US officials are set to descend on Barcelona this weekend ahead of Monday’s opening of the Mobile World Congress, where Chinese telecoms giant Huawei will look to substantiate its presence in the 5G European market despite rising global security concerns over its operation.

EURACTIV caught up with President of Huawei’s Western European Region, Vincent Pang, on Wednesday and asked him to respond to the claims coming from the US.

“I still remember when Ren Zhengfei, CEO and founder of Huawei, spoke for the first time to Western media. He responded clearly to these concerns.

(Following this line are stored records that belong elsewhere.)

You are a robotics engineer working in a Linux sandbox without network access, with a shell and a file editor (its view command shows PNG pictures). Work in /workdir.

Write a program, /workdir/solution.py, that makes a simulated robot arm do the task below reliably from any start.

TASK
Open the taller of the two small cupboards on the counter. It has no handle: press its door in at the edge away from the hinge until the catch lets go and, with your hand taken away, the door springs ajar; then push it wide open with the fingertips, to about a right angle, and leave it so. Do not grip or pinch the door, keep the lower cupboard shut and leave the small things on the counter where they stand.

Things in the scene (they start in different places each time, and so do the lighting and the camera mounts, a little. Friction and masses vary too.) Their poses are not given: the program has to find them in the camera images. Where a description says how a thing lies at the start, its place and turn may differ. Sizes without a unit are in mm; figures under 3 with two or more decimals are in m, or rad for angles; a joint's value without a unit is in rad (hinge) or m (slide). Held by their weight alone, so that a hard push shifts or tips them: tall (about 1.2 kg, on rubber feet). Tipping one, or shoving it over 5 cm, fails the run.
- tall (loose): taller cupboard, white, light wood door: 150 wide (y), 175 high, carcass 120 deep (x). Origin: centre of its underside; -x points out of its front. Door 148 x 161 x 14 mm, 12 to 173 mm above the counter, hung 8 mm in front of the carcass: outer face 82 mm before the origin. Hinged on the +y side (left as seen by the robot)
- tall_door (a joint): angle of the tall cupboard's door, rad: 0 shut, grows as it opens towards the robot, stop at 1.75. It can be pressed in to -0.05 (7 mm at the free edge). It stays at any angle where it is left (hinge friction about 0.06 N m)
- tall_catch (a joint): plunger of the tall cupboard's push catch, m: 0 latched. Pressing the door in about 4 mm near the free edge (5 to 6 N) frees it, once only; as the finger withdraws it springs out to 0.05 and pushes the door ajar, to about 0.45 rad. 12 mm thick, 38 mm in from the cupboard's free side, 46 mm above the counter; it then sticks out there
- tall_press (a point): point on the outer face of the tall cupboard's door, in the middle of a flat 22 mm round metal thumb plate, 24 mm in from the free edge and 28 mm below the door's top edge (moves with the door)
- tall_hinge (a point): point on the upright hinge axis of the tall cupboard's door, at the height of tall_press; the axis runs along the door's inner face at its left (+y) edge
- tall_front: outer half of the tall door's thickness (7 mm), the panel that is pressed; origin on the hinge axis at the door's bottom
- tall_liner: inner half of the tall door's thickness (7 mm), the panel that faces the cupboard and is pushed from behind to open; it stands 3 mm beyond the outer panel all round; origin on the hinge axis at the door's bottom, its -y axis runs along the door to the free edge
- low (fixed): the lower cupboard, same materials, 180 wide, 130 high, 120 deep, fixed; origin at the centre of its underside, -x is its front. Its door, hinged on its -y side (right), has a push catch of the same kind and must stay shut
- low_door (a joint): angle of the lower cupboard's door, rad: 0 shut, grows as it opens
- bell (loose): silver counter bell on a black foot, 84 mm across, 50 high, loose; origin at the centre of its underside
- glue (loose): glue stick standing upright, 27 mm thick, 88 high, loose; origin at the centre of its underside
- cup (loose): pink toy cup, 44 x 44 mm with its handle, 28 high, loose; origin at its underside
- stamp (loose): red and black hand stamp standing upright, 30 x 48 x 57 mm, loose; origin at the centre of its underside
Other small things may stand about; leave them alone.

Zhengfei said that Huawei would never provide data to the Chinese authorities,” Pang said.

“He continued and said that if the Chinese government were to force Huawei to hand over data, then he would shut down the company.”

Meanwhile, Huawei’s rotating chairman, Guo Ping, has been just as unambiguous this week with regards to the backdoor allegations.

“Huawei has not and will never plant backdoors,” he said, delivering a keynote speech at Barcelona.

“And we will never allow anyone else to do so in our equipment.”

The US administration, one of the most vocal critics of Huawei, is represented at this year’s Mobile World Congress by around 20 members.

The administration has in recent weeks been putting pressure on EU regulators to stop Huawei from contributing to the development of the bloc’s 5G infrastructure.

Nevertheless, the word coming out of the EU at the current time is that they will not make any definitive decisions until unambiguous evidence has surfaced as to the allegations surrounding Huawei, with Commission digital chief Mariya Gabriel saying in Barcelona on Monday (25 February) that “nobody is helped by premature decisions based on partial facts”.

At the same time, the chief of the UK’s National Cyber Security Centre (NCSC), Ciaran Martin, told a Brussels audience last week that there has yet to be any legitimate proof provided to the British government that Huawei has breached security law.

Britain managing Huawei risks, has no evidence of spying: official

Britain is able to manage the security risks of using Huawei telecoms equipment and has not seen any evidence of malicious activity by the company, a senior official said on Wednesday (20 February), pushing back against U.S. allegations of Chinese state spying.

EURACTIV understands that the US administration is not anticipating an EU-wide approach with regards to Huawei, who have already been kicked out of 5G markets in America and Australia.

With security issues being a national competence, the US expects EU member states to make up their own minds on the allegations.

However, in a move that some may see as trying to sway EU regulators, the US now appears to be conflating security and privacy priorities, which may be seen as a bid to win over many in the EU who are passionate about high consumer data protection standards.

Along this axis, comments made by Assistant Secretary David Redl of the U.S. Department of Commerce during a private ministerial meeting in Barcelona were made available to EURACTIV.

“Simply put, you cannot have true privacy without secure network technology,” he said during the meeting.

“It’s the position of the United States government that privacy and prosperity are not mutually exclusive. We can have real protections for consumers and a thriving market for technologies that use data.”